We at SHMC are a vibrant Christian community with a visible, contagious warmth that loves, accepts and connects with each other as we grow together in the spirit of Jesus.

Because we are each called to be disciples of Jesus we see ourselves as a congregation learning from and embracing our neighbours, local and global, serving with a posture of love and humility.

Growing and serving together in the spirit of Jesus”... That is a high calling, a noble calling, an intimidating calling. If we live out that vision we will be challenged to see our congregation, and ourselves as members in a new light. We will be challenged to become more visible in our community. We will be challenged to radiate and embody a ‘visible warmth’, that is contagious and attractive. We will be challenged to be more than occasional Sunday morning spectators, and to truly be participants, to be leaders and to be workers. We will need to see our faith community, our building, our property, as more than something we’ve invested in and need to maintain, but as God’s house...where all who are God’s children are supposed to find a home. We will be challenged to embrace our neighbours, and our neighbours are people who are dealing with many forms of darkness, and are longing to be called out of that darkness into the light of God’s love and acceptance and reconciliation.

So are we ready for this? I’m not sure! Do we want to be formed into the kinds of living stones that God can use here in this place to build a spiritual house? Are we ready to be challenged out of the comfort zone of our status quo, and into the heady excitement of where God wants to take us? I want to challenge you to commitment. I want to challenge you to say before God and before your sisters and brothers in this community of faith: Jesus, I want to be a living stone. I want to allow myself to be used to build a spiritual house here, a place that will proclaim in new ways and in old ways, the wondrous deeds of the one who has called us out of darkness into his marvellous light.

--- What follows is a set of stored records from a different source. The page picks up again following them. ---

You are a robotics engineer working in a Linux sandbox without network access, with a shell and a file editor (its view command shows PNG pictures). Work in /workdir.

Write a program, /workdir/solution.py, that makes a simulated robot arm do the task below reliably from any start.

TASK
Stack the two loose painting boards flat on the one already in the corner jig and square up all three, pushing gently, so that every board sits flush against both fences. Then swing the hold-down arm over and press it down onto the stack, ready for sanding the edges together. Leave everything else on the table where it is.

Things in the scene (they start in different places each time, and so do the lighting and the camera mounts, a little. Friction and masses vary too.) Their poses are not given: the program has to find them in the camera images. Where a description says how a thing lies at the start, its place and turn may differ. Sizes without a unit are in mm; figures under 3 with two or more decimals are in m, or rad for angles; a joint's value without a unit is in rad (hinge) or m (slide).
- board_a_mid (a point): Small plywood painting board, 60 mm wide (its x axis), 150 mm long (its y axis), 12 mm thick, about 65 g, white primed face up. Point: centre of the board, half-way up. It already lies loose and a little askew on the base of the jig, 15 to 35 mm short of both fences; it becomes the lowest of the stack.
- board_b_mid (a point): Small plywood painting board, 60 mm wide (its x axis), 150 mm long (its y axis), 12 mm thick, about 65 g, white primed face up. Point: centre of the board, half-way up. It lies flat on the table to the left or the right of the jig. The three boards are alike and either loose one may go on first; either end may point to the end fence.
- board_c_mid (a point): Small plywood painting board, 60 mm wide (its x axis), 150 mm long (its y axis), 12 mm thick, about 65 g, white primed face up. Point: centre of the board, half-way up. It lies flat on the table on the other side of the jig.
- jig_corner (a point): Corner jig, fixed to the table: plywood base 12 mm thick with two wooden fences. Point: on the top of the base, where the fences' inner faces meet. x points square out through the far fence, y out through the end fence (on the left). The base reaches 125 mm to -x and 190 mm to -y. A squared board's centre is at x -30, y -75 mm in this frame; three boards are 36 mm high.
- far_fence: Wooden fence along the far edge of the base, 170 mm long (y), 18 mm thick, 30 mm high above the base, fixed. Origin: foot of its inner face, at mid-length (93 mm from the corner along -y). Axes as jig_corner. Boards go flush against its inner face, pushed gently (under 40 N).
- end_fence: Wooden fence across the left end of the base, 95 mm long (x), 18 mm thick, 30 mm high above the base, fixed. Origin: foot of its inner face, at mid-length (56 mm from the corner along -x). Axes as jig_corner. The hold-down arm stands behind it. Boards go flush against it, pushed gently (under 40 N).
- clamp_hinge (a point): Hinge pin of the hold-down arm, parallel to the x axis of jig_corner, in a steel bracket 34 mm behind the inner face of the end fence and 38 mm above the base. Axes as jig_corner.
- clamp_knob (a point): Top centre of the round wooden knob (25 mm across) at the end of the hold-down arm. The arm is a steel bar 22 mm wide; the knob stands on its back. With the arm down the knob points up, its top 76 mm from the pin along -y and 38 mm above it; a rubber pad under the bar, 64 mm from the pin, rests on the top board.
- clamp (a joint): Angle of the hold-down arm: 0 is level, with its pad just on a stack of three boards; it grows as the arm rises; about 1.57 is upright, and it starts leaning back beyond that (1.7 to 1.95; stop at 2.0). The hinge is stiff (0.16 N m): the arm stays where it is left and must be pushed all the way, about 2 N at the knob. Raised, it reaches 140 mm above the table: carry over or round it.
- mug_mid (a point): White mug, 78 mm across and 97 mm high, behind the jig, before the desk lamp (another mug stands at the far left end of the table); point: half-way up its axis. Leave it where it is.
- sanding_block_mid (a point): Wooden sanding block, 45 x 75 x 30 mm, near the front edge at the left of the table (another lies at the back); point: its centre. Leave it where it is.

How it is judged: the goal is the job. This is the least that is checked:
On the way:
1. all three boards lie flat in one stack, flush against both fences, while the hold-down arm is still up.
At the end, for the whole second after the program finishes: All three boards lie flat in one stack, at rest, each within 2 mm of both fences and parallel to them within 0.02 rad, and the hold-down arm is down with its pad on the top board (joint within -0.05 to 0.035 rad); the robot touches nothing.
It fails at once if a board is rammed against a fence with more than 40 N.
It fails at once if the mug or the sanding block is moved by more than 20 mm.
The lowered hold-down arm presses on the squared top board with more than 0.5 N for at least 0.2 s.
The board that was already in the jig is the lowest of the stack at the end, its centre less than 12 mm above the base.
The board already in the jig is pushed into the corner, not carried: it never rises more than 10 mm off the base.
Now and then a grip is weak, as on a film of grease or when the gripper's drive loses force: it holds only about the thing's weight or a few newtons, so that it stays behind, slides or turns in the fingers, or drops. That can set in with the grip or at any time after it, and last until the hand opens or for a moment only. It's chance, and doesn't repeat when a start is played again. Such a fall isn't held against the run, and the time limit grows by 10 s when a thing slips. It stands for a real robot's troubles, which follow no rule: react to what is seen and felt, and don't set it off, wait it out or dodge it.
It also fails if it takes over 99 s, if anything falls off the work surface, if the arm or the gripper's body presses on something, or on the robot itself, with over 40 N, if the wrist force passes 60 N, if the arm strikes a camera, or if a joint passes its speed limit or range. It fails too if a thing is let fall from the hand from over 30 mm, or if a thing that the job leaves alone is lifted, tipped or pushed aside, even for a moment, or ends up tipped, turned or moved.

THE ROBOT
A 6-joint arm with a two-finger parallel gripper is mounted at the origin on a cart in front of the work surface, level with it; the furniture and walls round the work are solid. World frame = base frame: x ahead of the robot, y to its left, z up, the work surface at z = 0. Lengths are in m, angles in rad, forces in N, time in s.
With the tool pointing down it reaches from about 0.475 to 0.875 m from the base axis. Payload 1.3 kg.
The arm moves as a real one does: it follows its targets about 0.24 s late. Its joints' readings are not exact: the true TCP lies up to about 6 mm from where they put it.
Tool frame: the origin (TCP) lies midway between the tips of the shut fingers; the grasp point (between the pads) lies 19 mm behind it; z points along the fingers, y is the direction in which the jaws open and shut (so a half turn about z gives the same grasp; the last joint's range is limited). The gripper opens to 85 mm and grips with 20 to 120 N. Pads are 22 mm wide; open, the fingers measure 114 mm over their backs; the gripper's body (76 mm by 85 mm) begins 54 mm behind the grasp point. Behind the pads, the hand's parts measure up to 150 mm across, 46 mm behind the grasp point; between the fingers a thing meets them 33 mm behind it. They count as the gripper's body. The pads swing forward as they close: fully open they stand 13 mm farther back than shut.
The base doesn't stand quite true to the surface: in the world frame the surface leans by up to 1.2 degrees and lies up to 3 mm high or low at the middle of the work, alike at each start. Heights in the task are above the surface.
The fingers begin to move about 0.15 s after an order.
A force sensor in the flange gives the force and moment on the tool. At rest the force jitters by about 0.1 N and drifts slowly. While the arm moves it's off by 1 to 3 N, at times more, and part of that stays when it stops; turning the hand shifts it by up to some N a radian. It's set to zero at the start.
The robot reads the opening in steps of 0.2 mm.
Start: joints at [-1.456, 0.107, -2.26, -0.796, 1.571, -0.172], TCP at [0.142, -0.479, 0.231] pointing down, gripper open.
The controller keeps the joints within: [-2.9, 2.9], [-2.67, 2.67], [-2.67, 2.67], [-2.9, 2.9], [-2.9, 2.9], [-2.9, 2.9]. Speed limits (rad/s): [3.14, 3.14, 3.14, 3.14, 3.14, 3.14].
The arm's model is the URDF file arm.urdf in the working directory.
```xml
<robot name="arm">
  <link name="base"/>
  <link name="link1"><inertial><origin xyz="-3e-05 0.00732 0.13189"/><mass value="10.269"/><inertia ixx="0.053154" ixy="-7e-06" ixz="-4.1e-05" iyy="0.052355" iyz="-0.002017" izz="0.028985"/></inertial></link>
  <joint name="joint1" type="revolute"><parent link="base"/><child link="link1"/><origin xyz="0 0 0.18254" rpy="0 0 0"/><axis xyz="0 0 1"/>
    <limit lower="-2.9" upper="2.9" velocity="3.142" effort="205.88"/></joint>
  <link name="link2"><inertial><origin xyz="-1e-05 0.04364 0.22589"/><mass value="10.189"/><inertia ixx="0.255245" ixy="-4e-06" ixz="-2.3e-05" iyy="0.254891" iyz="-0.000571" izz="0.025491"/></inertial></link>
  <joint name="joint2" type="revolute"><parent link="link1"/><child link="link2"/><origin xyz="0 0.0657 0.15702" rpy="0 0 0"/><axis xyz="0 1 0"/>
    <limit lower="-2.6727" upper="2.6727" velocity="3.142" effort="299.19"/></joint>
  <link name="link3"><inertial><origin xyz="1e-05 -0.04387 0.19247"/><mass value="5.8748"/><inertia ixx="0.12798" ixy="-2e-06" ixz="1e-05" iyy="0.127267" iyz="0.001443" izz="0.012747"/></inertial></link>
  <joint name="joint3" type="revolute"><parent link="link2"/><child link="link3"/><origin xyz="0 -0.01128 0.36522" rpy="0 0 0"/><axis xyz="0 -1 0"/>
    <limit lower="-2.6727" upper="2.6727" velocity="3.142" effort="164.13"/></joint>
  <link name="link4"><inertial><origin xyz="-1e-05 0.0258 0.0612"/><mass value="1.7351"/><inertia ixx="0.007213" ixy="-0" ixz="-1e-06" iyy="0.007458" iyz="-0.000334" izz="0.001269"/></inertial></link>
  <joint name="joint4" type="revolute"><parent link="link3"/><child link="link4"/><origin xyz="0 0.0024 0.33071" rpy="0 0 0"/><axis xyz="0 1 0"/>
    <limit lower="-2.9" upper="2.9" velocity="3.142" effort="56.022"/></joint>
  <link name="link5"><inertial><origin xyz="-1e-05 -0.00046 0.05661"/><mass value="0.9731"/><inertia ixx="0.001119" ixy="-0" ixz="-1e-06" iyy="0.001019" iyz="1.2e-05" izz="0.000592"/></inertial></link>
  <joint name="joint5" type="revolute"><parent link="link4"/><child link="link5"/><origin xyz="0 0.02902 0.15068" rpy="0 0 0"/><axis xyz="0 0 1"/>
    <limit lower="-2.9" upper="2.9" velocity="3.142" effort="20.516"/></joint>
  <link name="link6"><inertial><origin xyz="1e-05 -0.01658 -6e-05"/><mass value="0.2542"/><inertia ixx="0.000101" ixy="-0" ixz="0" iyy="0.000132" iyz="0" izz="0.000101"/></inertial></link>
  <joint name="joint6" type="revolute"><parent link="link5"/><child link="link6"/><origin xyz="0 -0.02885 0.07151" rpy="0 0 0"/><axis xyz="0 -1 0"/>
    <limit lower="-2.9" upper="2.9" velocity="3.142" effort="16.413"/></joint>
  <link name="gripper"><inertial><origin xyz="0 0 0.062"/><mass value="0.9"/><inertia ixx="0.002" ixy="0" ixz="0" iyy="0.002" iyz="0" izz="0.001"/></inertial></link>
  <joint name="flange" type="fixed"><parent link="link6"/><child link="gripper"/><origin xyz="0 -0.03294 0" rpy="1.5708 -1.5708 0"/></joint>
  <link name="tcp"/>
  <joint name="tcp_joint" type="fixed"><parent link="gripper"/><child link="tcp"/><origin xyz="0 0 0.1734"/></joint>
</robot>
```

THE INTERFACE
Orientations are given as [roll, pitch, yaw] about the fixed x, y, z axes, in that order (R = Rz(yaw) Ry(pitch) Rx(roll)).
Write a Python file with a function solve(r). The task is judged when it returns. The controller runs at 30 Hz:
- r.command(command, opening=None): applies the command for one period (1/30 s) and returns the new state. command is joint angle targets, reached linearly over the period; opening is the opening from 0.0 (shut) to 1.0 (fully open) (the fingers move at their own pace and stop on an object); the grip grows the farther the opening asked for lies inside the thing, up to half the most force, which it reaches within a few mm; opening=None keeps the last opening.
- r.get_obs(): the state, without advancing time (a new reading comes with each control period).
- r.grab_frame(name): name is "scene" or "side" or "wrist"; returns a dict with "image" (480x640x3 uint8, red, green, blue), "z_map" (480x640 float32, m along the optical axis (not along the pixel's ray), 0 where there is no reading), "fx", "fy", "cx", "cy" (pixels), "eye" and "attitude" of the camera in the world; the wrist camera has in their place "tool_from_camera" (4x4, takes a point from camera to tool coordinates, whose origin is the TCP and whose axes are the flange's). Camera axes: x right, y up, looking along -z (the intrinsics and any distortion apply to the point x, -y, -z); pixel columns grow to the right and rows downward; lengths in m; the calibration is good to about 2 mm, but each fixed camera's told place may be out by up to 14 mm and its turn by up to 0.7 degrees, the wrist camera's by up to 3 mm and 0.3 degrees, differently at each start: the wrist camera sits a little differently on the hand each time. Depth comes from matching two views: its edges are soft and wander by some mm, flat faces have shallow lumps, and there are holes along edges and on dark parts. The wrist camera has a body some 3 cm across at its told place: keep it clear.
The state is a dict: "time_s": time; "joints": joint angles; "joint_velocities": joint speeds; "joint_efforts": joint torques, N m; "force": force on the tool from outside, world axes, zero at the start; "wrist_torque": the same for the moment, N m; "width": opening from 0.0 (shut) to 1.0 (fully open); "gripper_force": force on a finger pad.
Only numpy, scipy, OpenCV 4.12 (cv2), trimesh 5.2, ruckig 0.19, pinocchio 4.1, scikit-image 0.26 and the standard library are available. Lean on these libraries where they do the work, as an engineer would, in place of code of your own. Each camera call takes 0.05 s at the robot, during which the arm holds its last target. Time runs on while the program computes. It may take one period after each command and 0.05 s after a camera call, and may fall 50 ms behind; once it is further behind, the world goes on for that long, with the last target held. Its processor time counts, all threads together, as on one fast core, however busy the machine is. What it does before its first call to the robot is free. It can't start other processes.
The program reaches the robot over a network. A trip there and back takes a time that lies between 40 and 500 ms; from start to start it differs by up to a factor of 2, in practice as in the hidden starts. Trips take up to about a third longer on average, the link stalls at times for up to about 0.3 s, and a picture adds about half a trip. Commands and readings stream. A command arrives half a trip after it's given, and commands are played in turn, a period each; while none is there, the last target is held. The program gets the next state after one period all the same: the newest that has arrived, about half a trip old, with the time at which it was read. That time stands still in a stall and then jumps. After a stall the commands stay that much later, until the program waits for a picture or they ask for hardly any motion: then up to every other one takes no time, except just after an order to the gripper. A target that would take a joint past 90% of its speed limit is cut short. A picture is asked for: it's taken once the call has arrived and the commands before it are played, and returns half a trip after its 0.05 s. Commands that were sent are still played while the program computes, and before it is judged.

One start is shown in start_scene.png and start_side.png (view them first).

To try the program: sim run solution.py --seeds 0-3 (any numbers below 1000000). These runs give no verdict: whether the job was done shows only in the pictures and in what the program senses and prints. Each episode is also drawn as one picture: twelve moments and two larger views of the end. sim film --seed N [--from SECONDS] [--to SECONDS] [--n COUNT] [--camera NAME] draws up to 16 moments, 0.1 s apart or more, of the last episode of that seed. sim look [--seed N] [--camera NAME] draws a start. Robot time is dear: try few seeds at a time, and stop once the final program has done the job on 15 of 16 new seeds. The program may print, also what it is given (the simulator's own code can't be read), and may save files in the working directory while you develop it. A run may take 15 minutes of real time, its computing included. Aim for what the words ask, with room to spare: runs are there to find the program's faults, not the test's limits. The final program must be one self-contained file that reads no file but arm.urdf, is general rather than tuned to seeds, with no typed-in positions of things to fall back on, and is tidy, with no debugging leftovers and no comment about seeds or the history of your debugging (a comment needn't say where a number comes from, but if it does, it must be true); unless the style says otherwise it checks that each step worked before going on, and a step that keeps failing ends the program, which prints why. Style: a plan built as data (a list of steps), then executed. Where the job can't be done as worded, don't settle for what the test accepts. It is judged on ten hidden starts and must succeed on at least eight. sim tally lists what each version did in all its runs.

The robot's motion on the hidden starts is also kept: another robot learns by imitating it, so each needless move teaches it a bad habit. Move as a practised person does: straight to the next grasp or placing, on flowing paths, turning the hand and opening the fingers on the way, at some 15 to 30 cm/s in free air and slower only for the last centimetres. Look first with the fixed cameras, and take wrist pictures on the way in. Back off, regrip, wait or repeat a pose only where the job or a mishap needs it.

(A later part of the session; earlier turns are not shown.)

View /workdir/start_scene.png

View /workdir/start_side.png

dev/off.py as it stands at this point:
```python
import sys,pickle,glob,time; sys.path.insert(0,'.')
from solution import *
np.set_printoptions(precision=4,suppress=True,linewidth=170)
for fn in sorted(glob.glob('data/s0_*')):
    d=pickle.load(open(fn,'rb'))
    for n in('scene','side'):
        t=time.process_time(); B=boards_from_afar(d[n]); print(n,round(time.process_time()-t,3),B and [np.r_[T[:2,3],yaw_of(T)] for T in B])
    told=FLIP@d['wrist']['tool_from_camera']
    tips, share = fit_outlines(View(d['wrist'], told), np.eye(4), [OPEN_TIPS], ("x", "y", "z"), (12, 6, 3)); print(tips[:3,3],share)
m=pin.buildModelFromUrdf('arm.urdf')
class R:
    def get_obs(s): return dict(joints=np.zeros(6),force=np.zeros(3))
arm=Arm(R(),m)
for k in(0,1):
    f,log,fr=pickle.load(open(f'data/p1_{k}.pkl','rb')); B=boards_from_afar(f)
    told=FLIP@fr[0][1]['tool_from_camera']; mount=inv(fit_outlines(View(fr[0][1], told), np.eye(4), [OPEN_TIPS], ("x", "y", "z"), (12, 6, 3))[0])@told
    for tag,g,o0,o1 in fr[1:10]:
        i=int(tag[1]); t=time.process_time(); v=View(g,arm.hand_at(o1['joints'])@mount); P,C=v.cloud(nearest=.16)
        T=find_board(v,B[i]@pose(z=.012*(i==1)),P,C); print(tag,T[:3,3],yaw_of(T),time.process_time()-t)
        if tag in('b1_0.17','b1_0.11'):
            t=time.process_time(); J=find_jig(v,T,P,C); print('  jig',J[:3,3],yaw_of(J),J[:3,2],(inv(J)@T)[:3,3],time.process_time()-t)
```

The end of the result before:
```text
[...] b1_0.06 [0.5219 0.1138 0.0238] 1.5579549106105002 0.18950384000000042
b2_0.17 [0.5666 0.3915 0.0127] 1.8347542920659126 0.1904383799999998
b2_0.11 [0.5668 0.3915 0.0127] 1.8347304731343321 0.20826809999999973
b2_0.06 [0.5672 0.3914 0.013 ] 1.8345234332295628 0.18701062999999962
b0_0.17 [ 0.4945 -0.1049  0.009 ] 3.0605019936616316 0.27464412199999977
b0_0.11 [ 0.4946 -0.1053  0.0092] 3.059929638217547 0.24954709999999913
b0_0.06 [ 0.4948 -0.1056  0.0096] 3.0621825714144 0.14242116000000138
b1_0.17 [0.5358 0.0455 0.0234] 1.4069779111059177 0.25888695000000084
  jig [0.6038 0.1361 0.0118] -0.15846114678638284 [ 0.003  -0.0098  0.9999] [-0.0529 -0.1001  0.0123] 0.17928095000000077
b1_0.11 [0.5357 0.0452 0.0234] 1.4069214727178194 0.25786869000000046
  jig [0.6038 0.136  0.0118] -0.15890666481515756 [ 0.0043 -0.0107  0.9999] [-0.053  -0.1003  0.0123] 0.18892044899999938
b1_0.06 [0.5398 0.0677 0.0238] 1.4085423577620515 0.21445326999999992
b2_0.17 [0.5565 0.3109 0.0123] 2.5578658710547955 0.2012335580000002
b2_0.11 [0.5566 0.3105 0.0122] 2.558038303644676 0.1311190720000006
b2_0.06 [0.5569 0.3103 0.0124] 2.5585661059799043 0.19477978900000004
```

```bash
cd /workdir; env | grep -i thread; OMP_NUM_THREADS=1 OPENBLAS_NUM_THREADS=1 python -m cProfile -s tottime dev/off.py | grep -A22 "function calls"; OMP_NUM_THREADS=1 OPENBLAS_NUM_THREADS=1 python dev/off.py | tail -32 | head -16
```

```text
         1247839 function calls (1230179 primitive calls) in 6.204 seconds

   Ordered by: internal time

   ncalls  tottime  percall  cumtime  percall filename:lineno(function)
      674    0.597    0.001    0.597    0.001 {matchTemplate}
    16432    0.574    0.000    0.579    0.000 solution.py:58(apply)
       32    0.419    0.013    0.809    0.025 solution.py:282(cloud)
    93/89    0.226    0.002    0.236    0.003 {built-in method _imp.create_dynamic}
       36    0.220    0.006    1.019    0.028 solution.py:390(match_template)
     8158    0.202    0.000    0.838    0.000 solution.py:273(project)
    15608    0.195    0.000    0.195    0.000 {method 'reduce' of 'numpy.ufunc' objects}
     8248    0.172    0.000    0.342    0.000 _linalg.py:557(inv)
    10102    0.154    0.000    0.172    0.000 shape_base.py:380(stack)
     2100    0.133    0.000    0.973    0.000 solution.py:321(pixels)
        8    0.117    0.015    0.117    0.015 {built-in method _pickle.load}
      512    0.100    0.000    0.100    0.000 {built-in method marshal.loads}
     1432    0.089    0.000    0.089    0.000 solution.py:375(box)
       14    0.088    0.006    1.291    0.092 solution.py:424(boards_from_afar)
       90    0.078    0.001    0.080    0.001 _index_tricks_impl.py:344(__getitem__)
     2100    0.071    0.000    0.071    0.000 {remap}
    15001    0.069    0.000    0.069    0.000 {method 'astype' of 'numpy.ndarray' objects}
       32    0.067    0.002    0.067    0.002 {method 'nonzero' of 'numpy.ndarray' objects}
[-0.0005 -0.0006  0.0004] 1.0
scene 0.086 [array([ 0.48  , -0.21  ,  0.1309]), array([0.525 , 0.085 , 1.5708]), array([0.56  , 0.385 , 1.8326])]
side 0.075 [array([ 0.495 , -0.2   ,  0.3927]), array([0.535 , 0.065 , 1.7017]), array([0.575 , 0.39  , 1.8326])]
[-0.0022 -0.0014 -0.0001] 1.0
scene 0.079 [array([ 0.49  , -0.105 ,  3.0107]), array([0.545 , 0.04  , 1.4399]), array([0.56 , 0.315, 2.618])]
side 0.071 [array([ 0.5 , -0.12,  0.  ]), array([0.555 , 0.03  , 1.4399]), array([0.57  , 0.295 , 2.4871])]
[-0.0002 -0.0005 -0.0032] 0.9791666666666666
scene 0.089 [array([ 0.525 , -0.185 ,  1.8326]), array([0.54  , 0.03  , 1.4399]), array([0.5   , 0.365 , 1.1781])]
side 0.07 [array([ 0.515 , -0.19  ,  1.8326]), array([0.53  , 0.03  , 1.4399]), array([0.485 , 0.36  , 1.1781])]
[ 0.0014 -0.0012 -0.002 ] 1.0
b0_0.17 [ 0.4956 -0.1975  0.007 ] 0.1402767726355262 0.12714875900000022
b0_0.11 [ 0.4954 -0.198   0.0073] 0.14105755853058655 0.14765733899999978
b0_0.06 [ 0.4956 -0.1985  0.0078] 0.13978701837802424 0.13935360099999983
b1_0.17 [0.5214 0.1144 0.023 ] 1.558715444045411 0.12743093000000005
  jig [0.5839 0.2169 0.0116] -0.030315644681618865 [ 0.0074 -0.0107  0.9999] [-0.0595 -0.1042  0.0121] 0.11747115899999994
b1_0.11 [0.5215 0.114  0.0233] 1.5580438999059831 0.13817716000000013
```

If you are ready to make that commitment, I do want to challenge you to make that visible. I invite you to come forward, to take a stone from the wheelbarrow, and continue to build the walls of this structure here on the table. It is just a gesture, but it doesn’t have to be an empty gesture. It’s a sign to our sisters and brothers and to God, and it will make a difference in our lives! “Come to him, the living stone..., and like living stones, let yourselves be built into a spiritual house, to be a holy priesthood, to offer spiritual sacrifices to God through Jesus Christ.”